Social Insurance Board laying off employees, closing service offices

Under agreements made within the Estonian government, the Social Insurance Board (SKA) must cut nearly €800,000 from its budget for next year. The agency is closing several service offices as well as slashing funding intended for things like family mediation services or support for families offering foster care. In the years to follow, SKA will be expected to make even bigger budget cuts.
SKA Director General Maret Maripuu noted that the agency has already permanently shuttered its Türi and Põlva service offices this year, and its Kohtla-Järve office is likewise scheduled to close in the latter half of next year. The hours of operation at their remaining locations have been reduced as well.
According to Maripuu, their clients are increasingly moving online, and the locations being closed are mainly those located in relatively close proximity to other service offices. For example, Põlva residents can take a bus to visit the SKA office in either Tartu or Võru, Türi residents to Paide and Kohtla-Järve residents the service office in Jõhvi.
SKA is also planning on cutting €146,000 in funding to be allocated for the provision of foster care-related support services next year. These services are intended to support foster families or adoptive parents, as well as employees of children's homes and foster homes, in caring for children born to other families. Families are offered services such as psychological counseling, mentoring or the option of a family support worker who regularly monitors how a family is doing.

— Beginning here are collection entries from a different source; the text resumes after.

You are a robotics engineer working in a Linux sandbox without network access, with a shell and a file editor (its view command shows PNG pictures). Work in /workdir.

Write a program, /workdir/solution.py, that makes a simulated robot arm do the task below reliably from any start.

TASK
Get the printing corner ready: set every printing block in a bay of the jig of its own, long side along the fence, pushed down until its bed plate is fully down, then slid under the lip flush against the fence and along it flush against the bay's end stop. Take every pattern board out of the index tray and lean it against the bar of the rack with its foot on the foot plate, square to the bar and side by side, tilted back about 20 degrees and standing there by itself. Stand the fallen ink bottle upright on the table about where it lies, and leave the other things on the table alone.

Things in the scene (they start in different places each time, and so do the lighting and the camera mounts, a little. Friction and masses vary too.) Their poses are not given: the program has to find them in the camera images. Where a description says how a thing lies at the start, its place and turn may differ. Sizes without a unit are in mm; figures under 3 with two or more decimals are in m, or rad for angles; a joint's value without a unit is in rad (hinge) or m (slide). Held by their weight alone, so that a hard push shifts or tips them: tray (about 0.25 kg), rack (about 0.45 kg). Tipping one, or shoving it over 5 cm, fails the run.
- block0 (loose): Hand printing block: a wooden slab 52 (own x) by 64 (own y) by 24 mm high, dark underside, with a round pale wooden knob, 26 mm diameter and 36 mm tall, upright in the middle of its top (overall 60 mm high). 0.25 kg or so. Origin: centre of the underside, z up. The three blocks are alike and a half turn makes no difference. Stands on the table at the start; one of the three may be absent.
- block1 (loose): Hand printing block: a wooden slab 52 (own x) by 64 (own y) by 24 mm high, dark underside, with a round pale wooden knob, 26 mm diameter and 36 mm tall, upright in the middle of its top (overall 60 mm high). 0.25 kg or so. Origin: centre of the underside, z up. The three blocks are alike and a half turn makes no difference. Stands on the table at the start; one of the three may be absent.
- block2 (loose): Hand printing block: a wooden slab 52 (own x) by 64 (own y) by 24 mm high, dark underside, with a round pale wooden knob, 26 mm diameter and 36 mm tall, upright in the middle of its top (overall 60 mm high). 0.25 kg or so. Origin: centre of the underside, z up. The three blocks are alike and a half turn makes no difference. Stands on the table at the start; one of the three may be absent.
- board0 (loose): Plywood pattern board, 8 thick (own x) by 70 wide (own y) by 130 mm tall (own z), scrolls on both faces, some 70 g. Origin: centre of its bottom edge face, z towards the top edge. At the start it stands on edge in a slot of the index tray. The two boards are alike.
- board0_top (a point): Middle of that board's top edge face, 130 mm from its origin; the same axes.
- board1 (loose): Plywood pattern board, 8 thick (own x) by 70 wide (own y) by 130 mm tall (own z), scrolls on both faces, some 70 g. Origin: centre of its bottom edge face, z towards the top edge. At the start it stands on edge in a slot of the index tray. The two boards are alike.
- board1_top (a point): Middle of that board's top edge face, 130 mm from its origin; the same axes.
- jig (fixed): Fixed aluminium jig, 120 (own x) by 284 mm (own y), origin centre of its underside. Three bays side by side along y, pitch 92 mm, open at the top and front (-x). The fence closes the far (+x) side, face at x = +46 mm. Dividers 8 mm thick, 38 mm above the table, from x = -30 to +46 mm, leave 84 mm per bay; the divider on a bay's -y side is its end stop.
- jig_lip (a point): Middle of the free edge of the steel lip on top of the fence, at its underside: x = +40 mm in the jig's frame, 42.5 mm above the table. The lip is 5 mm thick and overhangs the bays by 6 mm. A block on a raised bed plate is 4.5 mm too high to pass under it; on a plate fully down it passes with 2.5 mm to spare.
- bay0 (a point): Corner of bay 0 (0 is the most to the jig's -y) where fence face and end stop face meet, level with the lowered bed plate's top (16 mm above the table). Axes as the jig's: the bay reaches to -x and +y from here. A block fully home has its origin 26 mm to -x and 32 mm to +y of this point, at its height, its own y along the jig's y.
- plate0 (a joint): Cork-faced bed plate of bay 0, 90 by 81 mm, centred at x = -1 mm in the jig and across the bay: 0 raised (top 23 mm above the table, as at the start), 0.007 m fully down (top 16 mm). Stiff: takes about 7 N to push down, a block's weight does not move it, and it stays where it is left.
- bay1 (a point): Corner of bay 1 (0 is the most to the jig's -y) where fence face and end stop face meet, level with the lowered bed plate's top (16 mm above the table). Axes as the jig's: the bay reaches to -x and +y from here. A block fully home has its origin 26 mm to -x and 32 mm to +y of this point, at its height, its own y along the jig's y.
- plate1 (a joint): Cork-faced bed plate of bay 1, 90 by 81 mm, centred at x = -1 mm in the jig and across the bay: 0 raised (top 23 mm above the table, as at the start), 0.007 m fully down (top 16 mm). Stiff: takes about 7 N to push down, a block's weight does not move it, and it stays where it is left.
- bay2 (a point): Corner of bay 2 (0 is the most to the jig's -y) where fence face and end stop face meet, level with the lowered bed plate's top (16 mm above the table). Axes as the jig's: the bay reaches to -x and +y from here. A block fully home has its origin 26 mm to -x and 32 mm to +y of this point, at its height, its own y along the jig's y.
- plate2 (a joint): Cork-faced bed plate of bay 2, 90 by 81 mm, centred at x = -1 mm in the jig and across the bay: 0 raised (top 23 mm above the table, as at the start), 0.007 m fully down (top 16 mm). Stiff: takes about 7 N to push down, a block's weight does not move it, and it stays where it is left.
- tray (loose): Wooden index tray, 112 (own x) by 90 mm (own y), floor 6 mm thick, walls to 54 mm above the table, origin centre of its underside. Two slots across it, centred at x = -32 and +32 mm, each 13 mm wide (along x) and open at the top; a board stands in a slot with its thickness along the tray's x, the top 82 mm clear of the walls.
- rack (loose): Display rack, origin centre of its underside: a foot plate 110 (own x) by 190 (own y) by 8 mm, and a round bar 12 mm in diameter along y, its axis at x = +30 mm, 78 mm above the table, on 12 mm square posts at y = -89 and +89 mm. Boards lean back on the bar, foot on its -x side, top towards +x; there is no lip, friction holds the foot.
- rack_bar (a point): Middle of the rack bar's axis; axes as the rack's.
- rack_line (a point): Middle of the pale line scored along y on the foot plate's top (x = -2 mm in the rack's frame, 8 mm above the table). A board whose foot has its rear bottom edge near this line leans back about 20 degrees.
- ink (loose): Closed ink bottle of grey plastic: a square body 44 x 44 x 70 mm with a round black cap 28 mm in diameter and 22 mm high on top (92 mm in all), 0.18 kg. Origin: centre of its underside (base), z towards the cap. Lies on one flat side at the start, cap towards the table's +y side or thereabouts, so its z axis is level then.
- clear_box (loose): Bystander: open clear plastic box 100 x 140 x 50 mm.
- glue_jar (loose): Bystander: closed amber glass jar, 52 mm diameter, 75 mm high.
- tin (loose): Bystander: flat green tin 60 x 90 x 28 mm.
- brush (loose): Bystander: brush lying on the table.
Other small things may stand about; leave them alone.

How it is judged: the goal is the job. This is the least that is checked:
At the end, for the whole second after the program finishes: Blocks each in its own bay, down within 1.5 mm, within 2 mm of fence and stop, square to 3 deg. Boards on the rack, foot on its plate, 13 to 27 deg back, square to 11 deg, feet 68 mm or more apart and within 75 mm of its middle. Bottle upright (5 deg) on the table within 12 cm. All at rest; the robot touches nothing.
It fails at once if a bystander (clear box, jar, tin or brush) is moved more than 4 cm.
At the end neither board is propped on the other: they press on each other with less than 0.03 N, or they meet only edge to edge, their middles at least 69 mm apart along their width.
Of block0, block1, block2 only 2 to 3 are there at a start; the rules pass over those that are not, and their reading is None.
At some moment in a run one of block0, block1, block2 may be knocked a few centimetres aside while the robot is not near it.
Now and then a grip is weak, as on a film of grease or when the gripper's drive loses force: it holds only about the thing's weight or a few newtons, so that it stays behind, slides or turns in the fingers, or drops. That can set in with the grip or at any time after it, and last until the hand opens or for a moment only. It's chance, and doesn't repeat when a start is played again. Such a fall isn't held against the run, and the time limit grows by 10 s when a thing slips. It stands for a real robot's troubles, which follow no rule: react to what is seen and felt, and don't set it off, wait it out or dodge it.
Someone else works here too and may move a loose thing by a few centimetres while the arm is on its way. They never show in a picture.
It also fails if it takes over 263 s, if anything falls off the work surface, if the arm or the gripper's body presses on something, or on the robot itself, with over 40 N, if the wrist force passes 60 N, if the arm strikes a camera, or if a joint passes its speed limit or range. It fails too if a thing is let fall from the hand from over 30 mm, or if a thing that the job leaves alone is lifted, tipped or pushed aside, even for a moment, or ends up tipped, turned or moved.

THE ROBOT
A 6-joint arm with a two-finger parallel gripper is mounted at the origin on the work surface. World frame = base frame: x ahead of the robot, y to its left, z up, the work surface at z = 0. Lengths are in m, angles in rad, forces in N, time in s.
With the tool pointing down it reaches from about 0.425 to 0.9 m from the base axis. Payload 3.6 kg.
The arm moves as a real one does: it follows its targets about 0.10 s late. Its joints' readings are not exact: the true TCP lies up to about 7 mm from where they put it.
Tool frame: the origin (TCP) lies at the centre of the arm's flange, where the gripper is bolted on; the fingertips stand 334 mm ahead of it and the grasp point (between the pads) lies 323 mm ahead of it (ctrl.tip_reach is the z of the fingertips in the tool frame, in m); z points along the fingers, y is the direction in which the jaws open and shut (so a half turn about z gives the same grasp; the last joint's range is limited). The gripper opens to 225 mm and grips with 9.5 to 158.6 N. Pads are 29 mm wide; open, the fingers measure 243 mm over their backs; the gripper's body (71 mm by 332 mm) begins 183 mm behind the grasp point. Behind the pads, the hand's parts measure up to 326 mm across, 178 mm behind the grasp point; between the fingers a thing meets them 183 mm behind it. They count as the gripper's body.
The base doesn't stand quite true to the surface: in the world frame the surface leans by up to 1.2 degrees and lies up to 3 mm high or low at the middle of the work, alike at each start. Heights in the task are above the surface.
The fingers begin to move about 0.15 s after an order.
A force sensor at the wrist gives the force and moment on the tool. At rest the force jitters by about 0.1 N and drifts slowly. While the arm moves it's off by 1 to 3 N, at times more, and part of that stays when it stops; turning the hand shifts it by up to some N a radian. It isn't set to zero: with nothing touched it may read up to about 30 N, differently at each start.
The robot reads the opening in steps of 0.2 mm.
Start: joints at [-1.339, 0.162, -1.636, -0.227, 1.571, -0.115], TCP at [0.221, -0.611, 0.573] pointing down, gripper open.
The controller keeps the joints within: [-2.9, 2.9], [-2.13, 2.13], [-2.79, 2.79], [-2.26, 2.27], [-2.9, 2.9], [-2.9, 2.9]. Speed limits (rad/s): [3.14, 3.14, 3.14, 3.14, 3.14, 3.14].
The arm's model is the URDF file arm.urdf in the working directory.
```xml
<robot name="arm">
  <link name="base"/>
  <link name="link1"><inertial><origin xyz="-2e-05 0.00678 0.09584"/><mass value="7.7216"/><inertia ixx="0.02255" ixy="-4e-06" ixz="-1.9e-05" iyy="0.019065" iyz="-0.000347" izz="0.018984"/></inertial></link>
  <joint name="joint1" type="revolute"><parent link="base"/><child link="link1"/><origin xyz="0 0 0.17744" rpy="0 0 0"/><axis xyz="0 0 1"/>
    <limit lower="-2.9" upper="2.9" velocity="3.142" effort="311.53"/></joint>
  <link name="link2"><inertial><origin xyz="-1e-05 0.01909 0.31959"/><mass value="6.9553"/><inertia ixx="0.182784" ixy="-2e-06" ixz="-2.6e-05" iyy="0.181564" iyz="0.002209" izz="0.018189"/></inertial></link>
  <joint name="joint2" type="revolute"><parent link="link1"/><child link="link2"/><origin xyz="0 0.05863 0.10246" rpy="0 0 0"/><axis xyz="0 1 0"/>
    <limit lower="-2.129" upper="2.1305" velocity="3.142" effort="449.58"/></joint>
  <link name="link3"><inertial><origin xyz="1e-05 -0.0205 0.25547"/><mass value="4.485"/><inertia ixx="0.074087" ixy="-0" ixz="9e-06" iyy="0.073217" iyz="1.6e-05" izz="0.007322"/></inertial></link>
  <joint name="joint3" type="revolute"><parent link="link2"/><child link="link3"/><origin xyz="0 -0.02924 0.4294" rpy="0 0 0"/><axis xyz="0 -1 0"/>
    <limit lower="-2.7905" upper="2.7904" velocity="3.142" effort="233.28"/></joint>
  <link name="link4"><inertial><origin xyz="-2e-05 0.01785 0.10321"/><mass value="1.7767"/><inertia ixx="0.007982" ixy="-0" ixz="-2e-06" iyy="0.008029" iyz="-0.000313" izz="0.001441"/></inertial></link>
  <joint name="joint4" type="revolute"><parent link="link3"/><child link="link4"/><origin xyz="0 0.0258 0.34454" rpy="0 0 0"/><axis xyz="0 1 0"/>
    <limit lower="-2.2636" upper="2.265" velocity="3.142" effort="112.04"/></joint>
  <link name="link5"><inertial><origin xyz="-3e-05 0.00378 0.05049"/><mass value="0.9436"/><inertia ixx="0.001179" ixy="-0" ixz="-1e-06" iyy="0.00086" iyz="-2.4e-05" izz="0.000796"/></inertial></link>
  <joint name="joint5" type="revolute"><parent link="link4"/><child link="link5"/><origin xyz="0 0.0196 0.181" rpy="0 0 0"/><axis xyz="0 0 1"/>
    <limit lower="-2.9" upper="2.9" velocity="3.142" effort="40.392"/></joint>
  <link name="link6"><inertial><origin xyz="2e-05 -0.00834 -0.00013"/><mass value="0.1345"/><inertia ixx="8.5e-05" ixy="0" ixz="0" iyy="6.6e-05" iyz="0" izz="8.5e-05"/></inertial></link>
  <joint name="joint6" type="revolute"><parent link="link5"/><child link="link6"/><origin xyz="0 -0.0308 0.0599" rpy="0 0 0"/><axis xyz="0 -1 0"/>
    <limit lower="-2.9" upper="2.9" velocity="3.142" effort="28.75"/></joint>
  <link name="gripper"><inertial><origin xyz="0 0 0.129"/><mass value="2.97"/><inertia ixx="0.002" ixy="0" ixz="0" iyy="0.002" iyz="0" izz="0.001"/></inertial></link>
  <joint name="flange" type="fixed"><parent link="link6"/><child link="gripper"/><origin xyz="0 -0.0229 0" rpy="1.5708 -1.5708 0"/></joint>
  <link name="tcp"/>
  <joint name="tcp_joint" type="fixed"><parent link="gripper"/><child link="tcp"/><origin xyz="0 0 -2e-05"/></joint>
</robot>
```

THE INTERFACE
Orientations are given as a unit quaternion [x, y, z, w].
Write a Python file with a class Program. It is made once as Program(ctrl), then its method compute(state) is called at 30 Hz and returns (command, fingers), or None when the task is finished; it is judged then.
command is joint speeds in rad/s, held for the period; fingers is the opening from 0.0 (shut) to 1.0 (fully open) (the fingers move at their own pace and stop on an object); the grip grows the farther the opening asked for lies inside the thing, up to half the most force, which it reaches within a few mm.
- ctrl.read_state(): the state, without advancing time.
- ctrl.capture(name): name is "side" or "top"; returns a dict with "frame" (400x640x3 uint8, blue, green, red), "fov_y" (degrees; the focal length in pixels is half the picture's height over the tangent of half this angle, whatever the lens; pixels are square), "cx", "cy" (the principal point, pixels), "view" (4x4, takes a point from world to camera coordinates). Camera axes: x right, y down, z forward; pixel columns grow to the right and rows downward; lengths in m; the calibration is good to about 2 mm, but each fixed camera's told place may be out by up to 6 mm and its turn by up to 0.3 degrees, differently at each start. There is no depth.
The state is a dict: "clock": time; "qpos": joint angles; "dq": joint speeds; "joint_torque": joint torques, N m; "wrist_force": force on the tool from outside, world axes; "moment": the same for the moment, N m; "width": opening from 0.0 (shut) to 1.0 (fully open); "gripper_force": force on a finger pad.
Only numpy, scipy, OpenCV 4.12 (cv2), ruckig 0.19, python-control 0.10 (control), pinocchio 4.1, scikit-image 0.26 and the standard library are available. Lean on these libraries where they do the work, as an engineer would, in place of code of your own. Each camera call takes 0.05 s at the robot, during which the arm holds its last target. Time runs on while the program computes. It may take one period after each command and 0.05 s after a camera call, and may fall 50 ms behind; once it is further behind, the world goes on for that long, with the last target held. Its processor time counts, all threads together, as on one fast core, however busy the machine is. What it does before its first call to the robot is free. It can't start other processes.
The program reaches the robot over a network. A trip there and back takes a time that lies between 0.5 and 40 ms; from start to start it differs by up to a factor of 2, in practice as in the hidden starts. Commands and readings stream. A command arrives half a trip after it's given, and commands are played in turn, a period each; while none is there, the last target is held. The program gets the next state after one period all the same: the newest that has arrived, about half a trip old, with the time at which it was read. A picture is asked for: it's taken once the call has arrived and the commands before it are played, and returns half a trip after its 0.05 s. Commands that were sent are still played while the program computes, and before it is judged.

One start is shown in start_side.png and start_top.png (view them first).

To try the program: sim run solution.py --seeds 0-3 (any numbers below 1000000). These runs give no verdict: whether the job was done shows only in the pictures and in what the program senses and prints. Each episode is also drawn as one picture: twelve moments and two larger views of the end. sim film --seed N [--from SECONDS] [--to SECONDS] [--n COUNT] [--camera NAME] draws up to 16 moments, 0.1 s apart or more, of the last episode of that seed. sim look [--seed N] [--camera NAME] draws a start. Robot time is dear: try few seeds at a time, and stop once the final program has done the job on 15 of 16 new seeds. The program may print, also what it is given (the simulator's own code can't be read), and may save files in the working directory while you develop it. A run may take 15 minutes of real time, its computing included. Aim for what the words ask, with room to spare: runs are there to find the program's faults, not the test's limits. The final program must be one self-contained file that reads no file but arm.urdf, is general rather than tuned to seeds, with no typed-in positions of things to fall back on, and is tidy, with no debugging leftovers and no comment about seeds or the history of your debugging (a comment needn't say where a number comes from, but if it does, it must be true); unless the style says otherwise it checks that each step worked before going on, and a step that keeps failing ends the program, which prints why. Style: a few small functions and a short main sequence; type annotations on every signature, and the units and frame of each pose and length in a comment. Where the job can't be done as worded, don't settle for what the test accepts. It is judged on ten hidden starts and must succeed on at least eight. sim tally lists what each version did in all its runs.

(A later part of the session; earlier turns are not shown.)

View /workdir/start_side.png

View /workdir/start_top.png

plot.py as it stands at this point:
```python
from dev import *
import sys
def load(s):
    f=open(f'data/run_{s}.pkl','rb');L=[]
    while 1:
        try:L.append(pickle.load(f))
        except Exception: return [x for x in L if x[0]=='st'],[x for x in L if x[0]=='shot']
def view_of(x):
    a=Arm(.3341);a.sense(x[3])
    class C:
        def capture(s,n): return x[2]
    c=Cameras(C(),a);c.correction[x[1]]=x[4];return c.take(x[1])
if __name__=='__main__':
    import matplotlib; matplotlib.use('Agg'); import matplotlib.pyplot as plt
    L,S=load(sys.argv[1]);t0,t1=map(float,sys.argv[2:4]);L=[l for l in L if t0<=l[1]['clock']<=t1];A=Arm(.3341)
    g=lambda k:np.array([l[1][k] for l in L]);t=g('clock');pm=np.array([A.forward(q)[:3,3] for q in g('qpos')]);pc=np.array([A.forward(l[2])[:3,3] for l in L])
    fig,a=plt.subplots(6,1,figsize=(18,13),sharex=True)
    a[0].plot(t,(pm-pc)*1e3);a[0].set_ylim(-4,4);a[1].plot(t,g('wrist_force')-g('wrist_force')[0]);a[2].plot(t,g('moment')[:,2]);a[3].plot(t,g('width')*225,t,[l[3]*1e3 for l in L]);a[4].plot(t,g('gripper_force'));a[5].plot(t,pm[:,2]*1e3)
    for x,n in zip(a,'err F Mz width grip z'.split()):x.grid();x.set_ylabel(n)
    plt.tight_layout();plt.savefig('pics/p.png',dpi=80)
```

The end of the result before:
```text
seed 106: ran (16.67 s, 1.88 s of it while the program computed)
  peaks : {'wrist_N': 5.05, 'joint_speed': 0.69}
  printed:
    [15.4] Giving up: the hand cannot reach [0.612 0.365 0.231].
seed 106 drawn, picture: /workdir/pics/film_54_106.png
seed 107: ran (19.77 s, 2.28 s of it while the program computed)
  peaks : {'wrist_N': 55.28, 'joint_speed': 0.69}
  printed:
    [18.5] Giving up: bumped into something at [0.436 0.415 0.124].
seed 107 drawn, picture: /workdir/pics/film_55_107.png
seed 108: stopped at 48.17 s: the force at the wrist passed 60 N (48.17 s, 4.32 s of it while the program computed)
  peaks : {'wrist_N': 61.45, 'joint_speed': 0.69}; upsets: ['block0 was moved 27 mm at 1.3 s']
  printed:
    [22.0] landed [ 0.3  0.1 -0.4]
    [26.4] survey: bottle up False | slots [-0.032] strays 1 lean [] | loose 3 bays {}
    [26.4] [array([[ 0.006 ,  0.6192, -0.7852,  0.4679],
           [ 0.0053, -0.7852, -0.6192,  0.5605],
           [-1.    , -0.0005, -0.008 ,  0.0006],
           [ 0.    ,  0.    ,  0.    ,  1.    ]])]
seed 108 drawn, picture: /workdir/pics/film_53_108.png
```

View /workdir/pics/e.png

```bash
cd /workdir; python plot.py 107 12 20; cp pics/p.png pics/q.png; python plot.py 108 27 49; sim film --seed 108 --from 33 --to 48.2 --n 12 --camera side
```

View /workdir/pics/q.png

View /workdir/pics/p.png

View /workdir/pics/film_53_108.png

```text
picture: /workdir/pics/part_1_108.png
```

In recent years, the state has conducted several campaigns encouraging people to become foster parents. This summer, ETV news broadcast "Aktuaalne kaamera" reported that more than 700 people live in children's homes in Estonia, and more children had arrived in recent months. While hopes of finding a new family are slim for even able-bodied kids, for disabled children, they're closer to none.
According to Maripuu, funding for these support services can be reduced because there haven't been as many new foster families as originally anticipated.
"In the first half of this year, we've seen that the number of foster and guardianship families hasn't increased, which gives us the chance to reduce the amount of training," she explained. "We're constantly encouraging people on social media to find the strength to become foster or guardianship families, but unfortunately, not as many people are coming forward as we need. Ideally, all kids should be growing up in families. If no people come forward, then there's no one for us to train either."
Family mediators could end up with wait times
SKA also intends to slash €200,000 from funding earmarked for family mediation services. The director general noted that €1.1 million has been budgeted for family mediation next year, around 15 percent less than previously planned.
Family mediation is a free service for parents who have ended their cohabitation, i.e. separated, or are planning to do so. Family mediators help separating parents reach and conclude agreements out of court focused on their child's best interests.
SKA intends to primarily scale back family mediation-related development and awareness activities. For instance, training for family mediators will be reduced, and the agency will be canceling a planned family mediation-related awareness campaign.
"Right now, everyone who wants to access family mediation has the opportunity to do so," Maripuu stressed. "There is no waiting list, but it could happen that cuts will now mean that we may end up with a wait time."
One of the goals of family mediation services has been to reach child-centered agreements out of court. Even so, the SKA chief doesn't believe that scaling back on these services will increase the burden on the court system.
"If we had made such steep cuts that we'd already be predicting long wait times, then that could lead to that outcome, but right now I don't see that happening," she confirmed.
Quarter of jobs cut over past year
Maripuu said that the Social Insurance Board has laid off a total of 45 people this year, which is nearly 6 percent of its staff. In the first half of 2024, SKA employed 662 people.
Compared to last year, however, the number of jobs at the agency has actually decreased by nearly a quarter – from 922 positions last year to 719 this year.
How many more people are planned to be laid off, she was unable to say.
"We're taking a close look at our processes," Maripuu said. "We're reviewing our activities in all departments in order to be there for people and provide the necessary support. But how we can do our work more efficiently, flexibly or meaningfully – that's what we've been working on all year. We've reorganized SKA. Starting next year, we'll also have one less department, meaning we are very seriously rethinking our processes."
The collective layoff of nearly 80 employees happened in 2023 already. According to the director general, this was due to the fact that fewer war refugees – whom the agency had been supporting – were arriving in the country from Ukraine.
Even bigger budget cut targets loom ahead
While this year, SKA has to achieve budget savings of €840,000, its budget cut savings for 2026 and 2027 are several times higher. In 2026, the agency is expected to cut €1.4 million from its budget, and in 2027, €2 million.
According to the director general, the budget from which cuts can even be made next year is €106 million. The rest of SKA's budget is tied to pensions or benefits, the utilization of which is regulated by law.
As for what cuts exactly the agency may be facing in the coming years, she said it's still too early to talk about it, as those analyses are yet to come.
"We have to review all [of our] services to determine whether they fulfill their purpose as provided by us," Maripuu acknowledged. "What are the services we can't do without, and which ones are the ones that we say are indeed important, but that in a difficult situation where we don't have the money, we just can't provide them?"